The construction given a statute by the executive and administrative officers of the State is entitled to great weight and will be followed by the Court unless there are cogent reasons for holding otherwise. McCall v. Potlatch Forests, 69 Idaho 410, 413, 208 P.2d 799 (1949); Idaho Public Utilities Comm'n v. V-1 Oil Co., 90 Idaho 415, 412 P.2d 581 (1966); Breckenridge v. Johnston, 62 Idaho 121, 108 P.2d 833 (1940); Ada County v. Bottolfsen, 61 Idaho 363, 102 P.2d 287 (1940). As indicated above, the Department of Law Enforcement has interpreted I.C. § 23-903 to mean that for the purpose of issuing retail liquor licenses, municipal population can be established by a certified official report of population prepared under the authority of the Secretary of Commerce, United States Bureau of the Census. Mr. Richard L. Cade, Chief of the Bureau of Liquor Law Investigation, Department of Law Enforcement, testified that the Department has issued approximately a dozen retail liquor licenses on the basis of this interpretation. Mr. Cade also testified that he relied upon the Department's interpretation of I.C. § 23-903 when he issued respondent L. James Koutnik a retail liquor license on the basis of a 1973 population figure for the City of Twin Falls, established by the United States Bureau of the Census for revenue sharing purposes pursuant to 13 U.S.C. § 181 (1954).

The Department of Law Enforcement's interpretation of I.C. § 23-903 is supported by the legislative history of the Retail Sale of Liquor by the Drink Act.

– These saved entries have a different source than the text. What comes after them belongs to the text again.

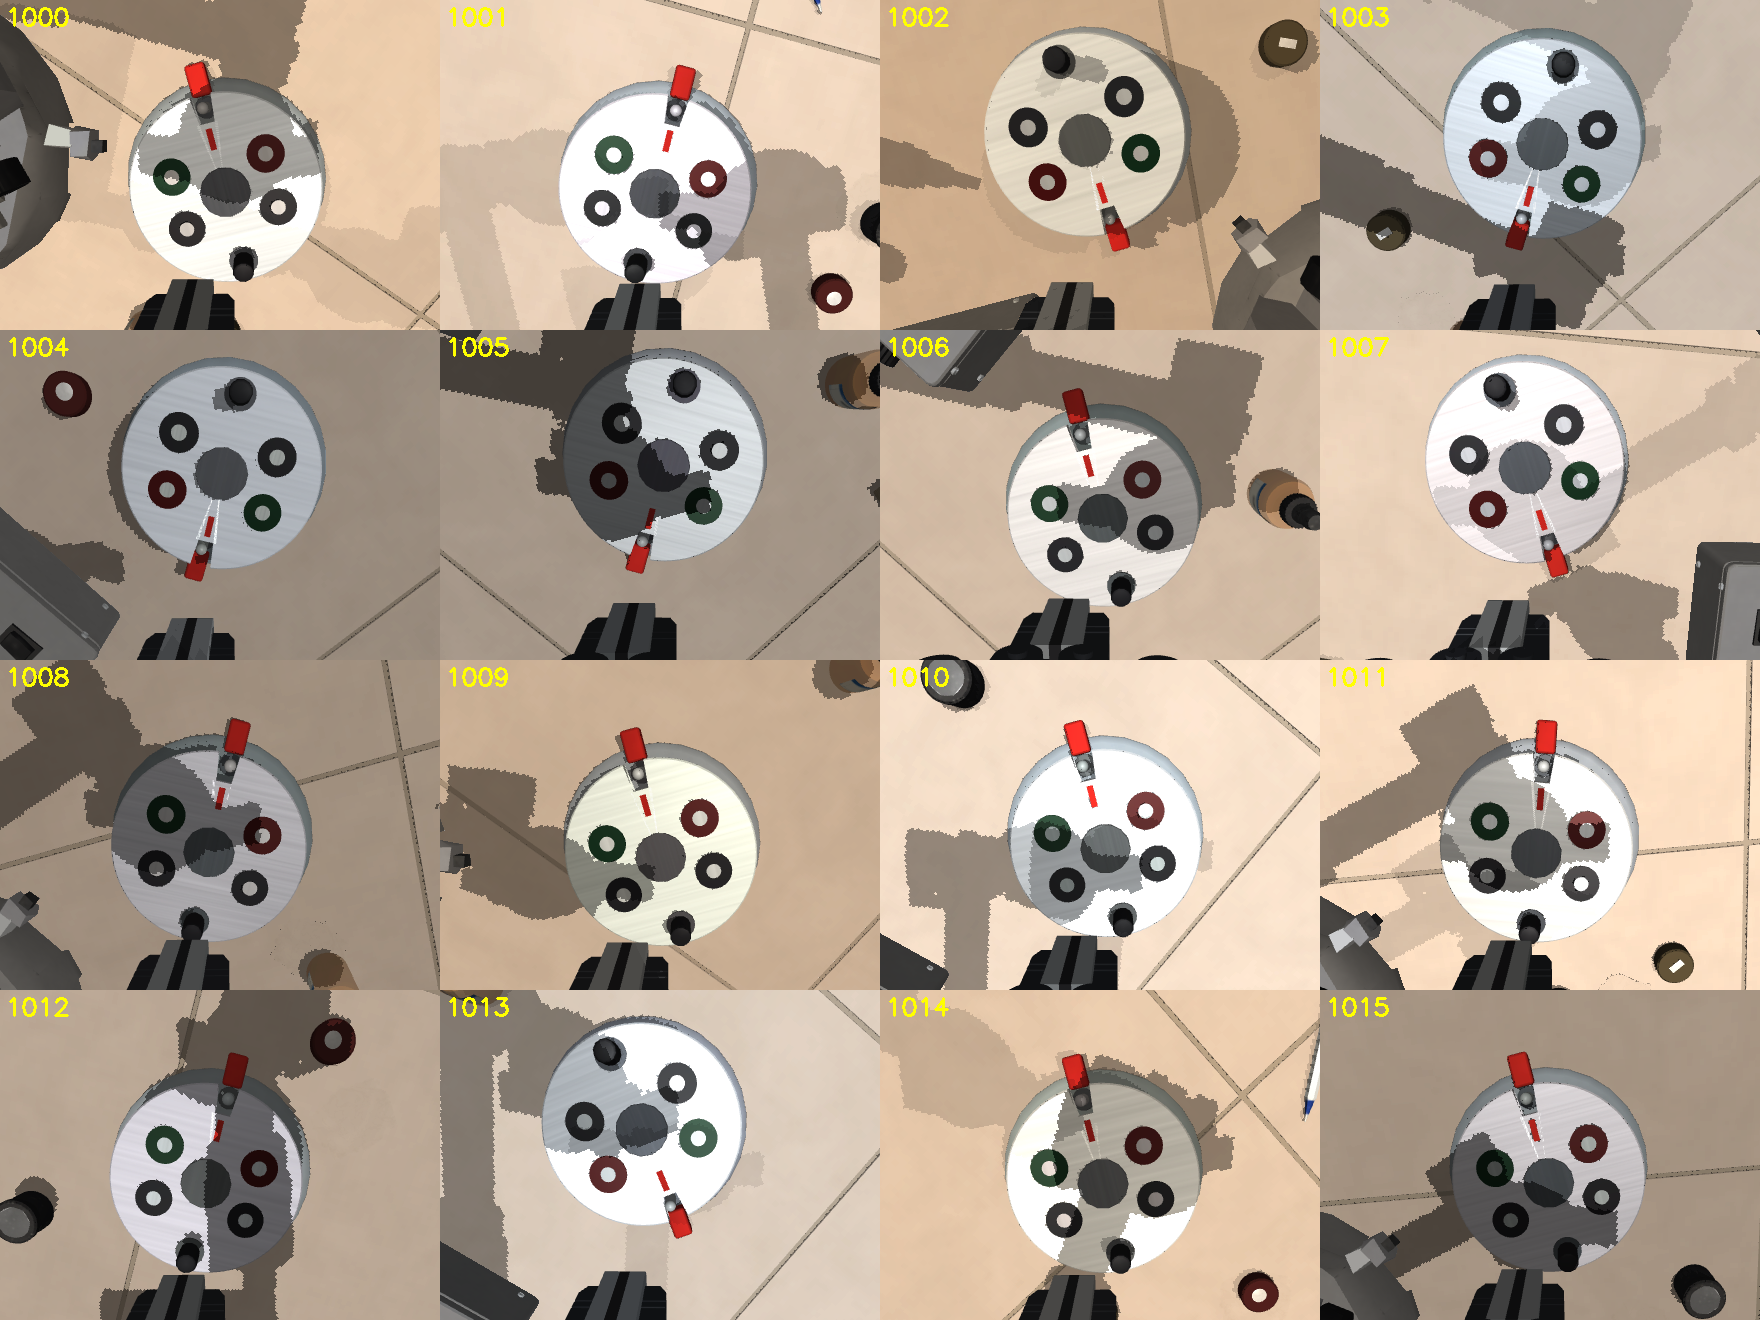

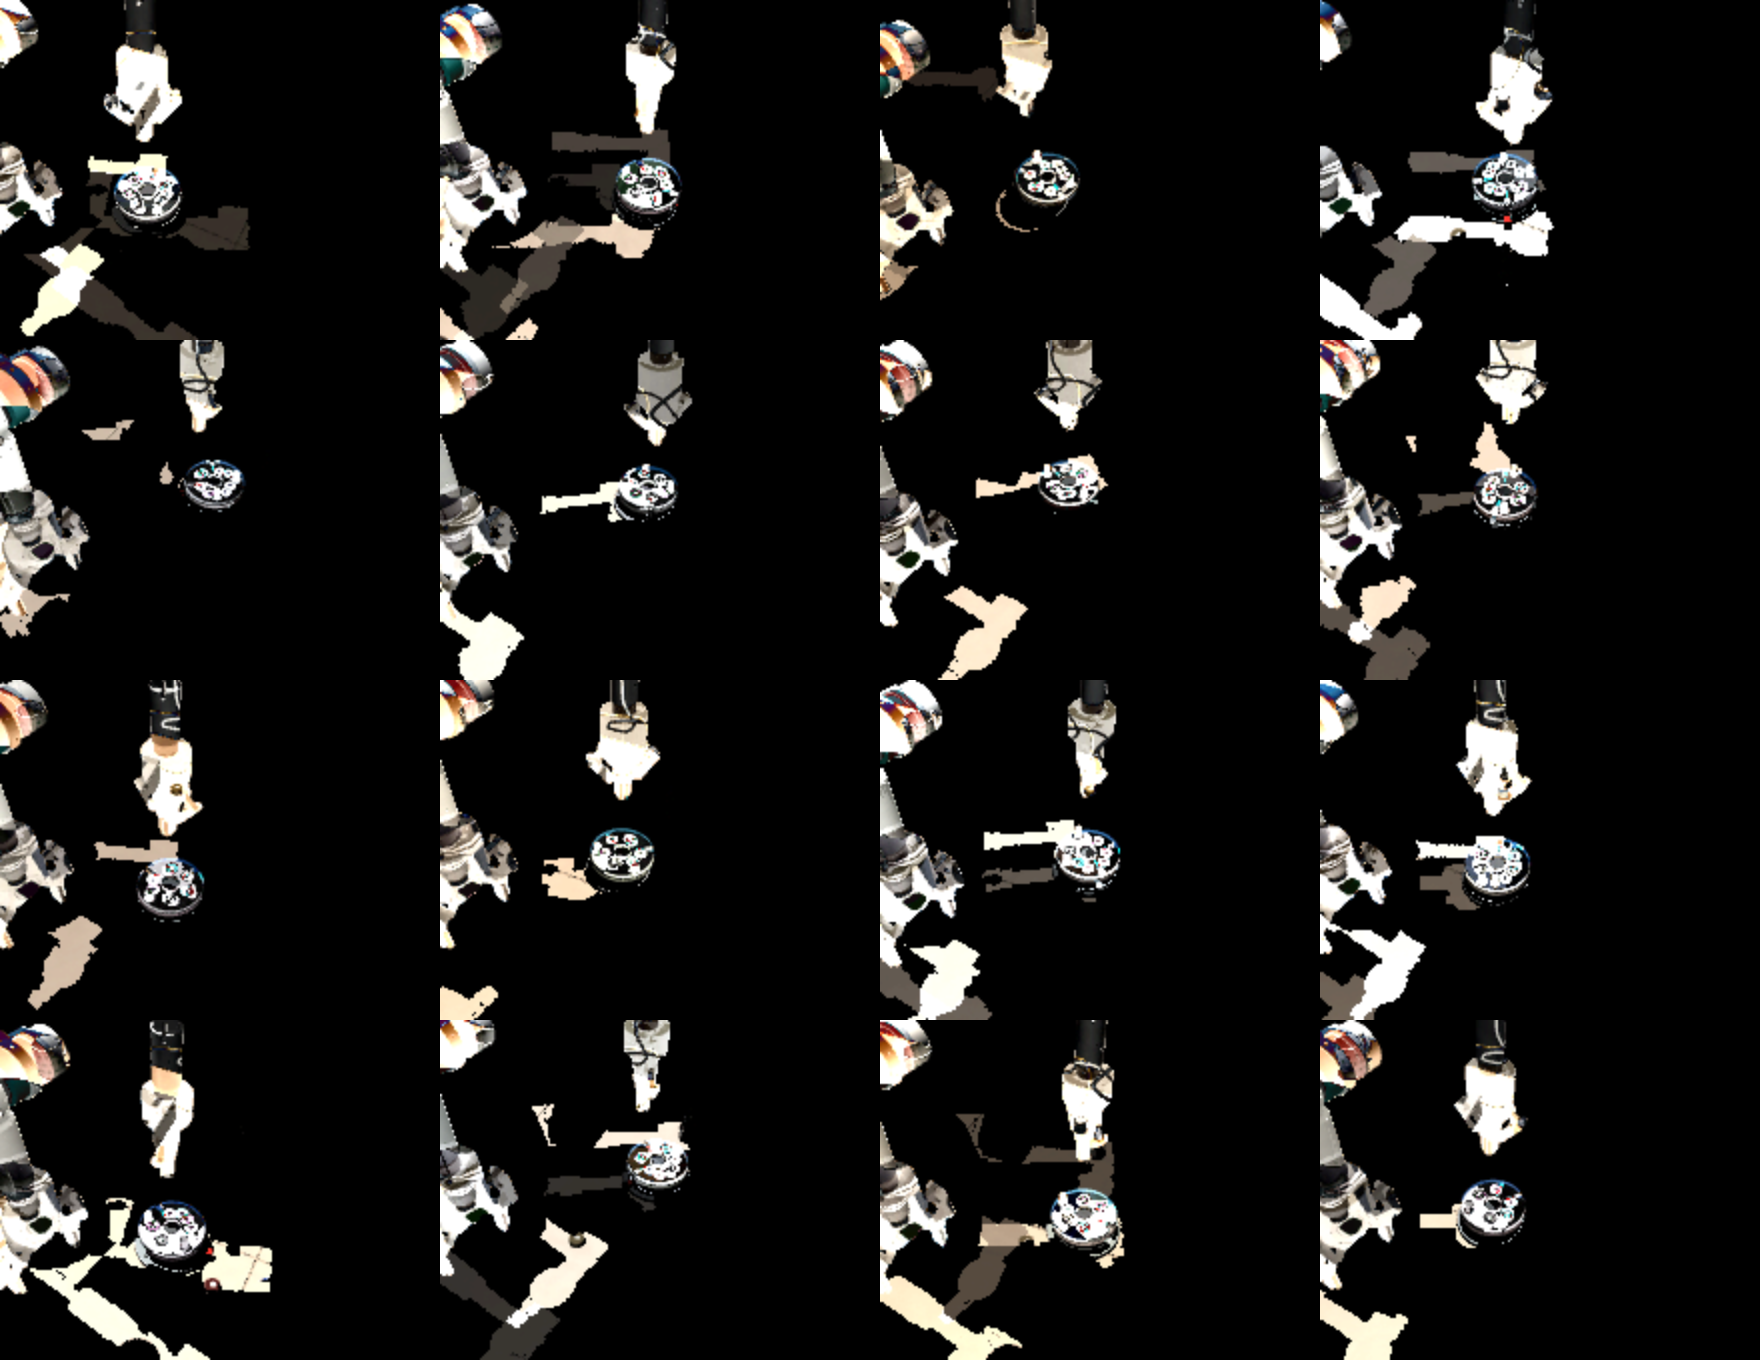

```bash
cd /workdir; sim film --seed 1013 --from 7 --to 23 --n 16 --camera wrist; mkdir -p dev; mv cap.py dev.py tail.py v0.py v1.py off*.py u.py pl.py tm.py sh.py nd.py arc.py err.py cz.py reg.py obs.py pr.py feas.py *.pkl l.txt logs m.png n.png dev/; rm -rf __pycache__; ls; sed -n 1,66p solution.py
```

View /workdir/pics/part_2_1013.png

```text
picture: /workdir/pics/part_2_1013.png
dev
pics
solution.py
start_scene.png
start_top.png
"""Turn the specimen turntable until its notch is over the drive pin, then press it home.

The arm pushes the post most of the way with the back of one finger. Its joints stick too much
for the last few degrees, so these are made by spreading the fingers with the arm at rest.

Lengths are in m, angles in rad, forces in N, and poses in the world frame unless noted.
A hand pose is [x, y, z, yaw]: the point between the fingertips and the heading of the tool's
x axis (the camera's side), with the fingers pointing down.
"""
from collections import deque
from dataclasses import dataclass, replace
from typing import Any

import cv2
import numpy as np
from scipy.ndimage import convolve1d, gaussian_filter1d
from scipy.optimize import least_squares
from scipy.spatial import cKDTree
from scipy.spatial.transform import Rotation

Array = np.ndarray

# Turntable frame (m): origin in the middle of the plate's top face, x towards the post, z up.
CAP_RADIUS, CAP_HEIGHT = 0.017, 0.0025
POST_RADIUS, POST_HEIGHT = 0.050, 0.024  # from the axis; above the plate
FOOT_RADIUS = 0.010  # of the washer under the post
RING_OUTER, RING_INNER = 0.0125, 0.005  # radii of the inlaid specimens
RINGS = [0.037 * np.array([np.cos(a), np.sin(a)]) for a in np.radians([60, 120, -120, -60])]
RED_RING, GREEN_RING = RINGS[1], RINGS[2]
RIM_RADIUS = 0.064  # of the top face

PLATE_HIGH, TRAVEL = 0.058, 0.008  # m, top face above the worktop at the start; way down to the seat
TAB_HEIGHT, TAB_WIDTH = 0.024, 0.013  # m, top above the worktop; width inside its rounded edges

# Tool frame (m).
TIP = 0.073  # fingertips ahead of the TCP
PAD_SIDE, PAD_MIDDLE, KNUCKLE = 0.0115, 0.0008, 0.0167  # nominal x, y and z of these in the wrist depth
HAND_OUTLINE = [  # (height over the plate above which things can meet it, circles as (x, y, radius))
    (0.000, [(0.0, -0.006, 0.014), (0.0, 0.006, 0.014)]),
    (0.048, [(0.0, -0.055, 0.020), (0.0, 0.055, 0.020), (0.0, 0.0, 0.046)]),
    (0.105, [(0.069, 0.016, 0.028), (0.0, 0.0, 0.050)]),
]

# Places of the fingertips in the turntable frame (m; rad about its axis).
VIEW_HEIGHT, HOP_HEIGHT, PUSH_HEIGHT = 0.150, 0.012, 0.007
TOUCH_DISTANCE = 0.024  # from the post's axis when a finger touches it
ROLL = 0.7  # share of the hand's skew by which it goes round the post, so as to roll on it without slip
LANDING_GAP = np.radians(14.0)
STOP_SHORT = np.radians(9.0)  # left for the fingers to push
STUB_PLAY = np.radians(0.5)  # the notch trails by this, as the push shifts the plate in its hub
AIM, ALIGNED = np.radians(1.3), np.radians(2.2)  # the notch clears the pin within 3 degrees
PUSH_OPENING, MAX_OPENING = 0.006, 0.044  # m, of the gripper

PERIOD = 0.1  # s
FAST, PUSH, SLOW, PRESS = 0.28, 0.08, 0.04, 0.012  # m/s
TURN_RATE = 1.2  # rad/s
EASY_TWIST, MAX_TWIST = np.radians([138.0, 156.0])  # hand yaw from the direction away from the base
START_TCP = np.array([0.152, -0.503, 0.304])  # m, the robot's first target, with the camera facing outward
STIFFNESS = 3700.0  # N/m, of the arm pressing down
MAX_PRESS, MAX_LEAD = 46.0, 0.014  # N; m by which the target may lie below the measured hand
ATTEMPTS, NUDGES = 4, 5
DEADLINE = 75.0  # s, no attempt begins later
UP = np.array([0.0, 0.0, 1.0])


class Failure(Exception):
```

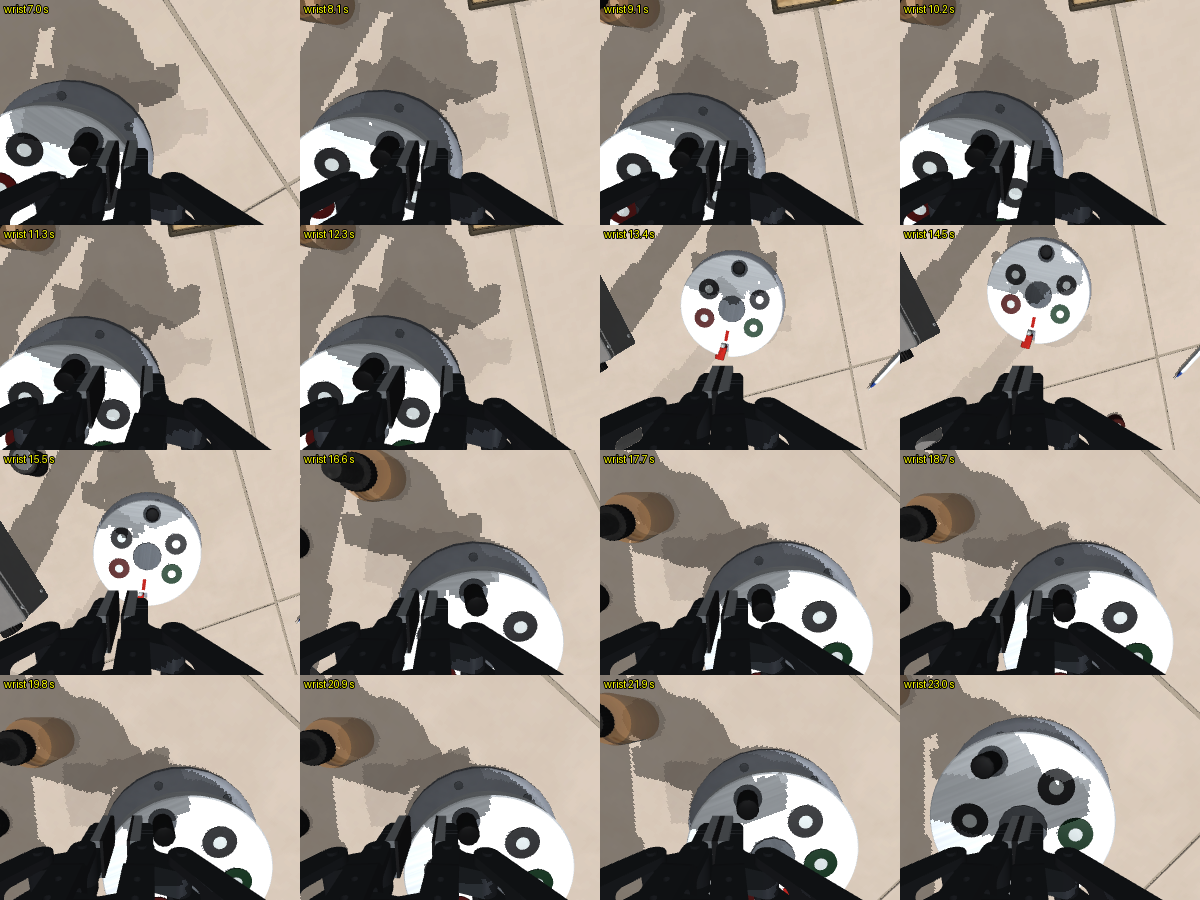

Enacted by the Idaho legislature in 1947, the Act authorized the retail sale of liquor by the drink within the incorporated limits of any city or village. Originally, the Act did not limit the number of available licenses according to population. However, the Act did provide that license fees would be based upon a municipality's population, as determined by "The census taken under the direction of the Congress of the United States in the year 1940 and every ten years thereafter . . ." unless the State of Idaho makes a direct enumeration of the inhabitants thereof. (1947, ch. 274 § 4g, p. 874.) Section 4g, which was subsequently codified as I.C. § 23-904, was amended in 1959 to read "The census taken under the direction of the congress of the United States in the year 1950 and every ten (10) years thereafter . . . ." I.C. § 23-904, am. 1959, ch. 118 § 2, p. 255. That same year, the Idaho legislature amended I.C. § 23-903 to limit the number of available liquor licenses according to population. However, instead of using the above quoted language from I.C. § 23-904, which clearly refers to the federal decennial census, the legislature stated that:

. . . the number of licenses so issued for any city or village shall not exceed one license for each 1,500 of population . . . As established in the last preceding census, . . .

I.C. § 23-903, am. 1959, ch. 118 § 1, p. 254 (emphasis added). In 1963 the above provision was amended so that it now reads:

. . . the number of licenses so issued for any city or village shall not exceed one license for each 1,500 of population . . . as established in the last preceding census, Or any subsequent...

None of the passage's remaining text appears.